In anticipation of RenewableUK's Green Hydrogen event in Liverpool on 18th April, Dan Brimelow, Statkraft’s Commercial Manager, Origination in the UK, examines how trading structures may develop in order to drive a successful new market for green hydrogen in the UK. 

Green hydrogen is the key next step to net zero. It enables us to store surplus wind and solar and convert it to heat, transport or power for later on at peak times when it’s most needed. Hydrogen economics are expected to significantly improve as our industry learns more about manufacturing electrolysis plants, and we can expect to see several GWs built in the next decade.  

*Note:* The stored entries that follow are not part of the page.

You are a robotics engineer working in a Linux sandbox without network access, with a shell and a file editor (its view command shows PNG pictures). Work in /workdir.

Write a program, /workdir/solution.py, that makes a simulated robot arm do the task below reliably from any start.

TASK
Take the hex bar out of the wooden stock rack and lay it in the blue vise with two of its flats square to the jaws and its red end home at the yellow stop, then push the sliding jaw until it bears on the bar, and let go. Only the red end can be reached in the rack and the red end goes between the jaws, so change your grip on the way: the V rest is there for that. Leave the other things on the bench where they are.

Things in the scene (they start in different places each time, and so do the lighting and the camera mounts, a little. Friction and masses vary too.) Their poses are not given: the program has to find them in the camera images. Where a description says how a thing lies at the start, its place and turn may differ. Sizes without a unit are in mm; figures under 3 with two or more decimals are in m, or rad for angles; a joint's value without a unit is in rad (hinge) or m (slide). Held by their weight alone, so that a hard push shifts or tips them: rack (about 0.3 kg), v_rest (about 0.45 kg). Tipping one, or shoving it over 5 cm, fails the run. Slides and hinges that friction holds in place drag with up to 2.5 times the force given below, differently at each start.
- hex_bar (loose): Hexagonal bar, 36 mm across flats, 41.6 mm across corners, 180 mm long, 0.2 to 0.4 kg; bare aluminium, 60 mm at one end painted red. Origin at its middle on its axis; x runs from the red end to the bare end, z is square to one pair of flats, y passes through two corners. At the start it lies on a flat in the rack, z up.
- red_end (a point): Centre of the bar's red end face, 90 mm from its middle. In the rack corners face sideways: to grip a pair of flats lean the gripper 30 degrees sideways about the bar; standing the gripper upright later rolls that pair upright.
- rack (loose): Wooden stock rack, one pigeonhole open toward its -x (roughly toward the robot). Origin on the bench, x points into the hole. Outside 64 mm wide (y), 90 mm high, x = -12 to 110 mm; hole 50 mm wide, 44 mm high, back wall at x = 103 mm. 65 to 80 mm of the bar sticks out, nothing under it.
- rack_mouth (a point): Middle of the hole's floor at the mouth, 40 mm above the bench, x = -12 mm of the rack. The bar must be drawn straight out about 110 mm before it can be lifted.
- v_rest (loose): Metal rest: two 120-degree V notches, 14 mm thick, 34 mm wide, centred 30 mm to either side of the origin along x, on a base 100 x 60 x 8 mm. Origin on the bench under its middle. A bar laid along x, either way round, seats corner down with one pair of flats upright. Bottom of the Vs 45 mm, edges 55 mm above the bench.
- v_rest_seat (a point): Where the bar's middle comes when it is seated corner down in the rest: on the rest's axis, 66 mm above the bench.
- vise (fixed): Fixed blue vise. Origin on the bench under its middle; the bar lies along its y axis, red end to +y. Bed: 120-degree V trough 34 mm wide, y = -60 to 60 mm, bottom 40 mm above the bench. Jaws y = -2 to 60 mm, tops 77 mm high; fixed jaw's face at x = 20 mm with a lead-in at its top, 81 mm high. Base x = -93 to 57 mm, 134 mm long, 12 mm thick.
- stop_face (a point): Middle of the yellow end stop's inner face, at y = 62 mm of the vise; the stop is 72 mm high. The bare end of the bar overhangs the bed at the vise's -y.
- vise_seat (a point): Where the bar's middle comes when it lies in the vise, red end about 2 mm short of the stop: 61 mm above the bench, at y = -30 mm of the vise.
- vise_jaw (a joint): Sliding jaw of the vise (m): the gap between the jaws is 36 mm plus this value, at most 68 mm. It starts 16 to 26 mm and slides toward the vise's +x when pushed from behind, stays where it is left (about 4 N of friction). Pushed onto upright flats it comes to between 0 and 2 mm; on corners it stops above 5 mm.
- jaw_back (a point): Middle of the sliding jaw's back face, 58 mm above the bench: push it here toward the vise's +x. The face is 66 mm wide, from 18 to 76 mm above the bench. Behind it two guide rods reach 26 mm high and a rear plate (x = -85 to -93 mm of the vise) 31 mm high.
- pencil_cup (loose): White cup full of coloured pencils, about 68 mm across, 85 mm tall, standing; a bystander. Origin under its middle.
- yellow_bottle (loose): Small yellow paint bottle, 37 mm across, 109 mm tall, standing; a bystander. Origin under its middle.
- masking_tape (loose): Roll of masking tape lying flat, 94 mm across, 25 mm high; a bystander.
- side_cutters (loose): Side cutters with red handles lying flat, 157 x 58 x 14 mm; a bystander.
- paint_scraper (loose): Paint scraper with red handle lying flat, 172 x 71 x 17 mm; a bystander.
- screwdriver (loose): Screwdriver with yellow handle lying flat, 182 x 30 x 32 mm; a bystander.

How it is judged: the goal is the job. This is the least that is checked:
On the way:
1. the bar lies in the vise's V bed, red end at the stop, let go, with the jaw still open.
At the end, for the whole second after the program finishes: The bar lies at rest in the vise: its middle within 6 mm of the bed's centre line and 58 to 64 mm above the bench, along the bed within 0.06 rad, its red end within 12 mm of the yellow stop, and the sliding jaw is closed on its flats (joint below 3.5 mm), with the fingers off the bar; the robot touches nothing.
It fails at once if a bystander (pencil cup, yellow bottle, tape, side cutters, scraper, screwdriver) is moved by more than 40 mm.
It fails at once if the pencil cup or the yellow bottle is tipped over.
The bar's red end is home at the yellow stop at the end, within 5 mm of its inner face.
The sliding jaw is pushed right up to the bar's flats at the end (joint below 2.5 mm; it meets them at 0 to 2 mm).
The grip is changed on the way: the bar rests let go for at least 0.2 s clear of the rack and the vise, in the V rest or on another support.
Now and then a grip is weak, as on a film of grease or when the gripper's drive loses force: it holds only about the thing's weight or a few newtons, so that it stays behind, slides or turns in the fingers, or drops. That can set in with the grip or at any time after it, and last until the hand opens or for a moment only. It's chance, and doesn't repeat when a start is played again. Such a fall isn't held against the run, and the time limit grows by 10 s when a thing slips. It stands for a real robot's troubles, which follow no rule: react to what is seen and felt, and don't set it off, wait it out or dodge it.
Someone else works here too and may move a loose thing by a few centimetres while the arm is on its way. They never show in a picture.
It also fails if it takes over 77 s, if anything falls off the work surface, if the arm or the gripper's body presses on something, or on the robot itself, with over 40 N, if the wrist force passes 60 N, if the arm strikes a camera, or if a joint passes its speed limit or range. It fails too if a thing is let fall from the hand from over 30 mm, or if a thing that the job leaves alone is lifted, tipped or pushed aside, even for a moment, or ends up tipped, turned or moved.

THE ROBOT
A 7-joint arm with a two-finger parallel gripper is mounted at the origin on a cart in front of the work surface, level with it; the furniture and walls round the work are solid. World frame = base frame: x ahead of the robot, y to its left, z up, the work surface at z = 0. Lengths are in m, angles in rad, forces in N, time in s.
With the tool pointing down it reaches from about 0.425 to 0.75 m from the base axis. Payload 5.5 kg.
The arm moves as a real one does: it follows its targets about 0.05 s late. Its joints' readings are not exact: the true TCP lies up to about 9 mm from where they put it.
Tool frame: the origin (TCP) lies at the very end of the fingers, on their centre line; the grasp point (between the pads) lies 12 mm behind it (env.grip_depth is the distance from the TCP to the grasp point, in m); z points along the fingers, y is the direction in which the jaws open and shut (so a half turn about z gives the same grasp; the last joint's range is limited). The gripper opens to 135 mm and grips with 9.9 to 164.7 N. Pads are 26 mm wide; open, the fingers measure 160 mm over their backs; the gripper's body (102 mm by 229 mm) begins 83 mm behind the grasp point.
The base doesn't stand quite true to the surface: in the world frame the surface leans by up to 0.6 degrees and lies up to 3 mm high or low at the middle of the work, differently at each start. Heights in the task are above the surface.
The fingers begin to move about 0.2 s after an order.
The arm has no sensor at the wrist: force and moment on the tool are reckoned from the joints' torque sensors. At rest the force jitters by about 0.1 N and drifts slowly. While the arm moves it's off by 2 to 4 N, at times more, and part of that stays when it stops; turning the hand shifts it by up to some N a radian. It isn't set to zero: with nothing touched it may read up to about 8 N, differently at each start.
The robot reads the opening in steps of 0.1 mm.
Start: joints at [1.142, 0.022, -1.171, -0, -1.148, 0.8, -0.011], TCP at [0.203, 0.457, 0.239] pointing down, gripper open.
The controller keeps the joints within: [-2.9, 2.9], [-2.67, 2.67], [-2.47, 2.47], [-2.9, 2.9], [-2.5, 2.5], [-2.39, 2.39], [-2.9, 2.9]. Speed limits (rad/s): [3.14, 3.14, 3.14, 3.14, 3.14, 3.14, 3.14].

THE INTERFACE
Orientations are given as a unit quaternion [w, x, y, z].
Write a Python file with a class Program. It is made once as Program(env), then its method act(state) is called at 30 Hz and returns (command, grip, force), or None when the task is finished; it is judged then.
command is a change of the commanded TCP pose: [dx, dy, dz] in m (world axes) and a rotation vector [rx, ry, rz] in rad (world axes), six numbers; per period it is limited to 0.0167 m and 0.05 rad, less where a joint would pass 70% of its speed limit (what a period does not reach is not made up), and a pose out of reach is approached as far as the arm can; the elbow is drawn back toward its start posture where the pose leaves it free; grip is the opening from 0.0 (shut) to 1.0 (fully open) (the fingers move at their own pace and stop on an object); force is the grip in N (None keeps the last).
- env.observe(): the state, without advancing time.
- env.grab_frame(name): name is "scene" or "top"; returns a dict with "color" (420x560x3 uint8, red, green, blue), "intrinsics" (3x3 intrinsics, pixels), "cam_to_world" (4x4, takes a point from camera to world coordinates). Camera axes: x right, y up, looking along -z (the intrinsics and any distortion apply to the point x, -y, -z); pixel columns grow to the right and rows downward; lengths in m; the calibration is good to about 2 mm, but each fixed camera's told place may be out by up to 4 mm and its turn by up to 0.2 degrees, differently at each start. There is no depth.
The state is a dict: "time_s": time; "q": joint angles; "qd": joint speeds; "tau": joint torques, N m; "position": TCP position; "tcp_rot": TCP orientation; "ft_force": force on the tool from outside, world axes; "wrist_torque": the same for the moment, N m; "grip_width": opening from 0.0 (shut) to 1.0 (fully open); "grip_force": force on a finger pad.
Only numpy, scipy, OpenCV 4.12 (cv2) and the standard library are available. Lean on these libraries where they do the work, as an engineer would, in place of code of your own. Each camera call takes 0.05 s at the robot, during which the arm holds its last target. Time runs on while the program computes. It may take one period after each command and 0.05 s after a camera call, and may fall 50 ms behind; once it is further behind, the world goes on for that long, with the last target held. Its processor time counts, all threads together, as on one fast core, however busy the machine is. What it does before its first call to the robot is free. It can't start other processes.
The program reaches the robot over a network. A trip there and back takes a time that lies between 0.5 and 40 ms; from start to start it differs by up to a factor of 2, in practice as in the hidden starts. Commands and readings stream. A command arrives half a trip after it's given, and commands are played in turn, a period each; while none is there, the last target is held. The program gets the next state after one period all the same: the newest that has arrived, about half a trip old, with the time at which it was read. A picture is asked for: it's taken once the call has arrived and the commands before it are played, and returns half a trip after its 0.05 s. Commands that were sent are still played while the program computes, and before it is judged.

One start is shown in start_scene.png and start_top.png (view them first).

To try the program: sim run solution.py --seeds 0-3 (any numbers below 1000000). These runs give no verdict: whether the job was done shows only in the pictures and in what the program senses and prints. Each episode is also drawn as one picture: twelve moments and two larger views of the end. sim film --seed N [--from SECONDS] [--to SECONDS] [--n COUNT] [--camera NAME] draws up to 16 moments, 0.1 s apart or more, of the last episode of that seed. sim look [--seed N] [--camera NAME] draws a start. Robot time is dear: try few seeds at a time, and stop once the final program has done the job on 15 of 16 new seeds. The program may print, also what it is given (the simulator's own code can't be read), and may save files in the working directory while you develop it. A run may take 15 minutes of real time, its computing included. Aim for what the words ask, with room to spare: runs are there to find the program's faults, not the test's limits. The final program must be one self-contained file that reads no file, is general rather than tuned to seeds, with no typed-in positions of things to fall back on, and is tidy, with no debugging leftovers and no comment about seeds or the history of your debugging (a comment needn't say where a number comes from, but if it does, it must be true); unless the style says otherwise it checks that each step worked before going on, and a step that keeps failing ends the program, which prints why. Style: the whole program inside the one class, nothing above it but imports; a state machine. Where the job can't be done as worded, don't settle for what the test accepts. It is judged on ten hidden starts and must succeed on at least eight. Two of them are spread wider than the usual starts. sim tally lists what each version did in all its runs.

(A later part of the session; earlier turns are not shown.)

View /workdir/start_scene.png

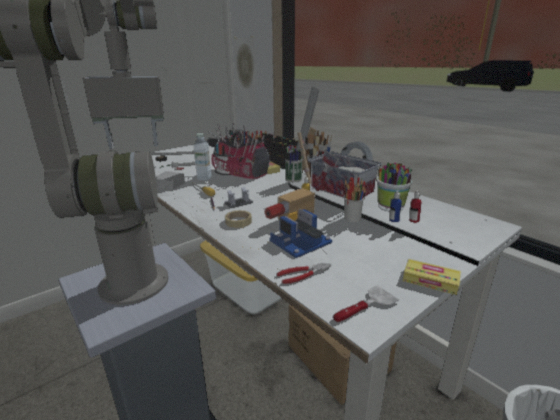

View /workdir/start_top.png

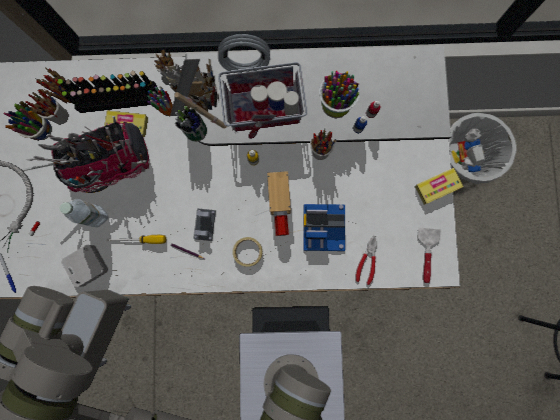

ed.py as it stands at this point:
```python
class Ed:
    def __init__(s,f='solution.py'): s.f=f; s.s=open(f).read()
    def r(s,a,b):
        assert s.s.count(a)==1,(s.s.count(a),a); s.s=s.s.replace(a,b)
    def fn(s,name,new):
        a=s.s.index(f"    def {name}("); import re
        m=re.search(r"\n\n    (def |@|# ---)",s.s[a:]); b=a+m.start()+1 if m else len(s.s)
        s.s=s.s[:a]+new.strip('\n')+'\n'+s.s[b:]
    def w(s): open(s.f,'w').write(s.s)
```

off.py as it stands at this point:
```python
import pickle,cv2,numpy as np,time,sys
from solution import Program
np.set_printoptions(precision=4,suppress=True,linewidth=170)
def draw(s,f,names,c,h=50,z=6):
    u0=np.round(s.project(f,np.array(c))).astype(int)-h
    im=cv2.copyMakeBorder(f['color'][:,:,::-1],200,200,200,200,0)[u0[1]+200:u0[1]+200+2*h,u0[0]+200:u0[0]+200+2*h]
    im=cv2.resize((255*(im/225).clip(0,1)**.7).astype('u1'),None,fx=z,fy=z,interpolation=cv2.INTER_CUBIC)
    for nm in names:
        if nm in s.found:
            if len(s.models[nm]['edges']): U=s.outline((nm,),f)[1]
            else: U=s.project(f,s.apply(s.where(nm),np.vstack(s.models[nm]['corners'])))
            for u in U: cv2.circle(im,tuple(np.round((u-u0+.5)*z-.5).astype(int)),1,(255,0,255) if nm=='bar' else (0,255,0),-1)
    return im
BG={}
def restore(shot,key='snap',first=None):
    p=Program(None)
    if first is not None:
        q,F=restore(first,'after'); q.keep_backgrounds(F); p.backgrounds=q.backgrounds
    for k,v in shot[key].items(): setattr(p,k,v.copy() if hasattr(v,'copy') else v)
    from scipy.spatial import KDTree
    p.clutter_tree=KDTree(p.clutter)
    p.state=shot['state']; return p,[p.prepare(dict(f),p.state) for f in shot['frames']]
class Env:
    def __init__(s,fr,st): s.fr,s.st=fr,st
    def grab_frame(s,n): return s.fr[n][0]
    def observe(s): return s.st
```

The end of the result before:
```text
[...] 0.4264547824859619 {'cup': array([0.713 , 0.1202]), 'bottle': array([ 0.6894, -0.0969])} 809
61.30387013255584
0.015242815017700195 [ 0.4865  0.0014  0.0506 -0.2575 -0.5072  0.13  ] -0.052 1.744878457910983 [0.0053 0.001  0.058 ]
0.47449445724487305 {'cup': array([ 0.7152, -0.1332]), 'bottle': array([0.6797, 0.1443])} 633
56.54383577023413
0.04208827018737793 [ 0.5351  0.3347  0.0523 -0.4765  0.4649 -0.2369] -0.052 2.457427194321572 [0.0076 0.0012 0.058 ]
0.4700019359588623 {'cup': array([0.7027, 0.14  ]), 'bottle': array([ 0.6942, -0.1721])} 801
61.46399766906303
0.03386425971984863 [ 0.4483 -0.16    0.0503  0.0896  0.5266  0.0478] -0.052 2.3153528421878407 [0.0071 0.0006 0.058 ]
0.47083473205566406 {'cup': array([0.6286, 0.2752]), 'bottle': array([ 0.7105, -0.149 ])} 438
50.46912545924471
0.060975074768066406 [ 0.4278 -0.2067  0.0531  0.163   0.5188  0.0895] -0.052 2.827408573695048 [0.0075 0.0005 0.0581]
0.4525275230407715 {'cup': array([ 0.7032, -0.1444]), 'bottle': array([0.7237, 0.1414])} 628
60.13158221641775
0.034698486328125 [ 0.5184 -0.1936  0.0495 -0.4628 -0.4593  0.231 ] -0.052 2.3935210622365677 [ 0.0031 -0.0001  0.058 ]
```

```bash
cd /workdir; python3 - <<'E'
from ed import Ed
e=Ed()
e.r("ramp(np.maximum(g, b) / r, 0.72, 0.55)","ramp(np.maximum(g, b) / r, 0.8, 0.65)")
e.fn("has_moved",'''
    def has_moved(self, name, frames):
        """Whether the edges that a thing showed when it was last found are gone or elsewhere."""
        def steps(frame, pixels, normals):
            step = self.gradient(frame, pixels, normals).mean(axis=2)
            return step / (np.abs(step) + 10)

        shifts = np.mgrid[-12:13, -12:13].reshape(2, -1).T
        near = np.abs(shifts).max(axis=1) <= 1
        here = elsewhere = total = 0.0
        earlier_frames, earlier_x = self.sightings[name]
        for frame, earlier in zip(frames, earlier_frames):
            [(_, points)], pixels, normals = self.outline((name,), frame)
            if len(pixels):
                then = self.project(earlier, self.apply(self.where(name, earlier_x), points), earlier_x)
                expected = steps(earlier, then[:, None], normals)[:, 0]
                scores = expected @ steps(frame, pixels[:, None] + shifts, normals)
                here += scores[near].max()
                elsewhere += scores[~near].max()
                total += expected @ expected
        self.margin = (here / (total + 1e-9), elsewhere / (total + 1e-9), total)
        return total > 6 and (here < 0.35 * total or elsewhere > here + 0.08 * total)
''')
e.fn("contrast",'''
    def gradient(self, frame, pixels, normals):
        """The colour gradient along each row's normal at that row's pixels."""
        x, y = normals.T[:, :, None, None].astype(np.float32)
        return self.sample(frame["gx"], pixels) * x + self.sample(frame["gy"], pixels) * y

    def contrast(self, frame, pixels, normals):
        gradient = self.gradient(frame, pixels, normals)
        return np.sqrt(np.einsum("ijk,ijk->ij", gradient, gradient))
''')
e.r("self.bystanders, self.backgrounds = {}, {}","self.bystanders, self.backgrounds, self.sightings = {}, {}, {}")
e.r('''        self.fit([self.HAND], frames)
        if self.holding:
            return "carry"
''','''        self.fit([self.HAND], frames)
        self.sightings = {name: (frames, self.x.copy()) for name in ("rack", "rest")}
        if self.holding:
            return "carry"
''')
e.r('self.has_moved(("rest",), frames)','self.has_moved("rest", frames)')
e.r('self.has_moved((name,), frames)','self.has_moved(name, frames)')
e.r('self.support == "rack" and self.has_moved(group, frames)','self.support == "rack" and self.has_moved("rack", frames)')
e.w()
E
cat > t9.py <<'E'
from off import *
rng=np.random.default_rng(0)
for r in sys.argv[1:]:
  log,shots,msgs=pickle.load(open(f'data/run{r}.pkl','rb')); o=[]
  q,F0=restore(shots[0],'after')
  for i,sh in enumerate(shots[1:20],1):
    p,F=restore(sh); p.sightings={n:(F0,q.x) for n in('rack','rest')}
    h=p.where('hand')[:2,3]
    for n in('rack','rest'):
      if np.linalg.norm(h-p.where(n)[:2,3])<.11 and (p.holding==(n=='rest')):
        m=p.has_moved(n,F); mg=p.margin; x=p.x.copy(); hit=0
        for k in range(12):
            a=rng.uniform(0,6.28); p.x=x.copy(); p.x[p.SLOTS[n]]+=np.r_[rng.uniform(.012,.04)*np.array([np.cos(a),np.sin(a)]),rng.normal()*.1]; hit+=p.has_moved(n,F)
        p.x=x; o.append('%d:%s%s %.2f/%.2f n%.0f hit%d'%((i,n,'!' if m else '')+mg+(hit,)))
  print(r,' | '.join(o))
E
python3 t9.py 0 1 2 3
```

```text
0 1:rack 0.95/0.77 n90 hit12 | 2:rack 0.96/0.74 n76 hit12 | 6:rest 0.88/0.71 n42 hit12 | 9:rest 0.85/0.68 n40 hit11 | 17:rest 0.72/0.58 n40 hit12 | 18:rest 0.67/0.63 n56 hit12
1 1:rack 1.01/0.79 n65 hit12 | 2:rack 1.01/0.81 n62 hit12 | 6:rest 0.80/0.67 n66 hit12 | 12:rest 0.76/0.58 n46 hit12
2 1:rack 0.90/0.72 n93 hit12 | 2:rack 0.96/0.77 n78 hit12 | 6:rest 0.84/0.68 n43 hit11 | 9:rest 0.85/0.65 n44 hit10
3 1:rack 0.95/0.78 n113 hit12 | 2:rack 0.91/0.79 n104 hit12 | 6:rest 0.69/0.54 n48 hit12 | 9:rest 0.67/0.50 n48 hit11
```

Statkraft’s trading business is excited about playing a big part in supporting green hydrogen projects in the UK. We are the leading player in green energy transition trading with a customer business of 4.3 GW of long-term renewables and 2 GW of firm flexible power. Hydrogen has strong synergies with both businesses; Statkraft will enable hydrogen projects to be realised by trading the electrolysers effectively and by providing long term fixes and floors that underwrite bank debt.  

The Government’s Low Carbon Hydrogen Agreement (LCHA) effectively demands a 15-year fixed power price – this can only be offered by backers with a strong credit and a large appetite for risk. For example, over its lifetime a 25MW electrolyser will be taking £200m of risk downstream via the sale of the energy and £100m of risk in the upstream purchase. This makes hydrogen an attractive hedge for Infrastructure Funds with existing renewable assets, able to protect against falling gas prices, or protect from falling prices that come with increased renewable deployment.

The key drivers of green hydrogen are power costs and electrolyser capex. It’s essential that the end customer of the hydrogen is supported so they can choose to run an electrolyser when power prices are expected to be at their lowest. In many cases the customer will have the option to burn natural gas instead of hydrogen if it saves them money. This means that there will be an interaction between the spot price of power going into the electrolyser to make hydrogen and the spot price of the natural gas the customer might burn instead. Running the electrolysers at a medium load factor can save 10% of power price in 2025, growing to 20% over 7 years. At much lower load factors, in the future, when capex has decreased significantly, the discount could be as high as 50% by 2032. This shows how crucial it is to work with the end user to access this flexibility.  


Statkraft also recognises that the benefits of selling power from a portfolio of renewable power projects to electrolysers are compelling compared to an electrolyser tied to a single project. If we consider that a 100 MW wind farm supplying a 20 MW electrolyser would have a shortfall of power 35% of the time, the merchant risk of this over the 15 years of the LCHA agreement could entirely wipe out their capex of around £24million or double their money. By not relying on a single power supply only, you remove the need for complex and expensive electrolysers. Statkraft and other traders are able to add value to the hydrogen market by taking such an approach, which supports independent developers of electrolysers in particular.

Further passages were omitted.